BRT station in Rio de Janeiro

The difference between these two models is that the downtown circulator tries to do one extremely specific thing for a very small group of people and fails, while the Chicago Loop is about improving the entire transit network in such a way that it works for everybody, including that small group of people that the downtown circulator was supposed to serve.

The way that Centro hired Brian Schultz has raised a lot of questions. Is he fully focused on Centro? Does he have the qualifications to run a transit agency? Is he the right person for the job? How he chooses between these two models as he implements this new Downtown service—and, hopefully, a lot of other service improvements as well—will go a long way to answering those questions.
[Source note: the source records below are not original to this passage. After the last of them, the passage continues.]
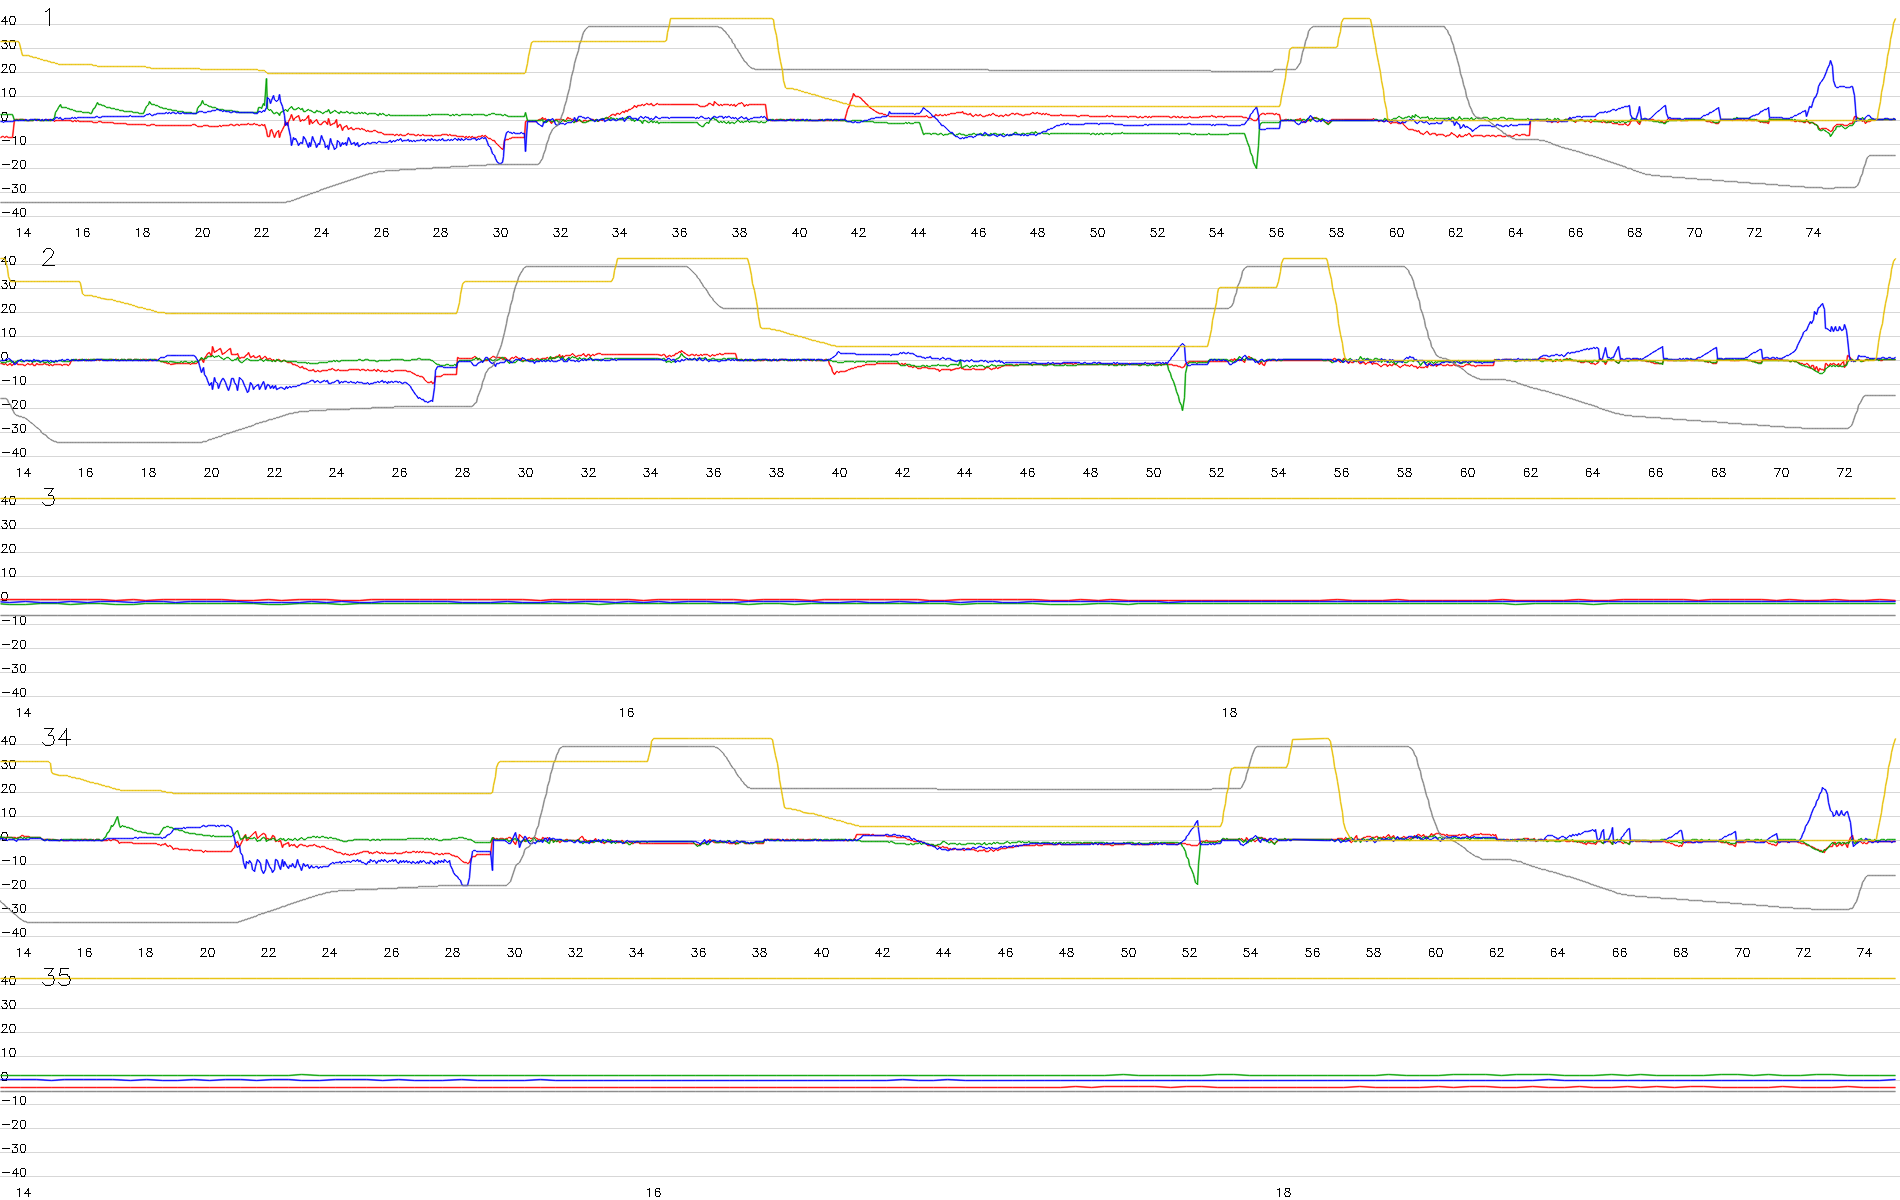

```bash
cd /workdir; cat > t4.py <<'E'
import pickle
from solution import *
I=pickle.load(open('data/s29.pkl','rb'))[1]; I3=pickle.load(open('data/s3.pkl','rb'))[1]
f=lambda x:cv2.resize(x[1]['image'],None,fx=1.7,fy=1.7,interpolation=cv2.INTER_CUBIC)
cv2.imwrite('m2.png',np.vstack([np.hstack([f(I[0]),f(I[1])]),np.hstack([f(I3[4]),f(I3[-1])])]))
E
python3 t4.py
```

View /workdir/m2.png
Treating riders with respect

Public transportation is a public service—like libraries and municipal water—and riding the bus shouldn’t feel any more degrading than checking out a book or drinking from the tap. Too often, it is. There are so many small things that make riding the bus unpleasant—things that are unnecessary, that don’t really save any money or make the service and more useful—things that would get fixed if people with power took riders’ time, comfort, and convenience seriously.

Centro doesn’t value its riders’ time. The system is designed to be able to get a person from anywhere in the urbanized area to anywhere else, but it’s not designed to do that within any set period of time. Buses are routinely late and for no good reason. Operators watch riders while they pay the fare instead of pulling away from the curb once a rider gets on board, buses don’t go fast enough between stops, bunched buses rumble along as a pair. All of those little delays could just go away if Centro’s culture prioritized speed, but it doesn’t, and that’s because Centro does not prioritize riders’ time. The schedule might say that you can get to your sister’s house by 2:00 so that she can leave the kids with you and get to her meeting at 2:30 on time, but the schedule’s no guarantee. The schedule might tell you to drop what you’re doing and get to the bus stop at 7:47, but you could end up waiting there until 7:59 and that’s just how it goes.

And if a bus is going to be 12 minutes late, Centro should let you know. They have the technology to know where every bus is on its run and to predict how far away it is from any point. In other cities, the transit authority uses that technology to display real-time arrival info at the bus stop so that riders know when to expect their ride. This makes the waiting less stressful because you know that a bus really is coming, and you know when to expect it. Putting real-time arrival displays at bus stops wouldn’t do a thing to make the buses show up sooner, but it would make waiting at the stop less stressful for riders, so Centro should do it.

And while you’re waiting, you should at least be comfortable. Why are so many bus stops such unpleasant places to spend time? So many are just a sign in the ground with no protection from the sun or rain, nowhere to sit, and no easy place to stand when there’s snow on the ground (and forget rolling up to most of Centro’s ‘handicap accessible’ stops in a wheelchair). If the bus is the best way for you to get where you’re going, then this is just one of the things you have to deal with, but you shouldn’t have to, and Centro should care enough to do something about it.

Centro can get away with ignoring this stuff because none of it is likely to change the material considerations that make public transportation a practical or impractical means of getting around town for any particular person, so none of it is likely to make someone change their decision about whether or not to ride the bus. But that really shouldn’t matter because these are the kinds of things that make a person feel respected or not, and no one deserves to be disrespected just because they’re riding the bus.